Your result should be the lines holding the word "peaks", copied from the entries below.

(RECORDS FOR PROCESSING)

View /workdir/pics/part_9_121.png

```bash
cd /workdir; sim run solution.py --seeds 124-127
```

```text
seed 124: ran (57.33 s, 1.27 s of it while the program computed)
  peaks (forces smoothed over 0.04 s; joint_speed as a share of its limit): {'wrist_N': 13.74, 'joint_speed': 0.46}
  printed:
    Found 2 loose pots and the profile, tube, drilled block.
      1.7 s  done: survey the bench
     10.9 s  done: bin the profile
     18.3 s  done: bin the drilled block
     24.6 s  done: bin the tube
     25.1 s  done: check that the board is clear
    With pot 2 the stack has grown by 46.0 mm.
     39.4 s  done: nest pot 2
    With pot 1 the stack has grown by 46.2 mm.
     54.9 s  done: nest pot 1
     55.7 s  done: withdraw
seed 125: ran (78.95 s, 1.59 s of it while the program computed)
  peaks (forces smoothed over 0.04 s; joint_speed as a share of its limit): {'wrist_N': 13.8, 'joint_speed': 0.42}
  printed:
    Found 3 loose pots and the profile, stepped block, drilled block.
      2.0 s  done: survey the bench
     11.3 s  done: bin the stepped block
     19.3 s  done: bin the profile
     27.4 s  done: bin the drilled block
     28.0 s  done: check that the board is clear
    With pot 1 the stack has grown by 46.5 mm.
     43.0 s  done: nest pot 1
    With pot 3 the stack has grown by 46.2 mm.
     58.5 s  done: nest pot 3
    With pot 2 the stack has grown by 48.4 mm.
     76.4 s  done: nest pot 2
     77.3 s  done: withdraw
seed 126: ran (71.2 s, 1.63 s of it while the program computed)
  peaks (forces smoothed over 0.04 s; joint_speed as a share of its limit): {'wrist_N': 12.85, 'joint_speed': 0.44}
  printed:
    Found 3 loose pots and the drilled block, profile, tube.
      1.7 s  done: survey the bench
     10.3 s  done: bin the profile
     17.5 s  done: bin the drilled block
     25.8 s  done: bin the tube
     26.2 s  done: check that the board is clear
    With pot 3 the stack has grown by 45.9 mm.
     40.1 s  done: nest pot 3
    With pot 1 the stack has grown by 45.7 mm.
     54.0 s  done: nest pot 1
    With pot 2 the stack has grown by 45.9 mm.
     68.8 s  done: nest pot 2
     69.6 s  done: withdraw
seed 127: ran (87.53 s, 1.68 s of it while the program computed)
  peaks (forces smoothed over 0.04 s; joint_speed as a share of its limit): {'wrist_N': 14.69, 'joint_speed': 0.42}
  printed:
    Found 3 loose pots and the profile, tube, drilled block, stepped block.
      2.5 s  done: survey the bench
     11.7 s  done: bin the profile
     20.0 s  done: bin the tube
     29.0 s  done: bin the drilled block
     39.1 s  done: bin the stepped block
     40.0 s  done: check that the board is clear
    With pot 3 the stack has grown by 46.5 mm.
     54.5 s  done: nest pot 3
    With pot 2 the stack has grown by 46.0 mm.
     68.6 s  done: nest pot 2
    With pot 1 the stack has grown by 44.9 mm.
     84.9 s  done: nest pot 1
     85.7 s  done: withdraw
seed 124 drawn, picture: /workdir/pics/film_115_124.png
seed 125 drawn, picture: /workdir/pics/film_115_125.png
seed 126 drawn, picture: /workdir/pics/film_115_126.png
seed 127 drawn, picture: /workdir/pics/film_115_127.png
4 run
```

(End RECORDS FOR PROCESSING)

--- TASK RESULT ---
  peaks (forces smoothed over 0.04 s; joint_speed as a share of its limit): {'wrist_N': 13.74, 'joint_speed': 0.46}
  peaks (forces smoothed over 0.04 s; joint_speed as a share of its limit): {'wrist_N': 13.8, 'joint_speed': 0.42}
  peaks (forces smoothed over 0.04 s; joint_speed as a share of its limit): {'wrist_N': 12.85, 'joint_speed': 0.44}
  peaks (forces smoothed over 0.04 s; joint_speed as a share of its limit): {'wrist_N': 14.69, 'joint_speed': 0.42}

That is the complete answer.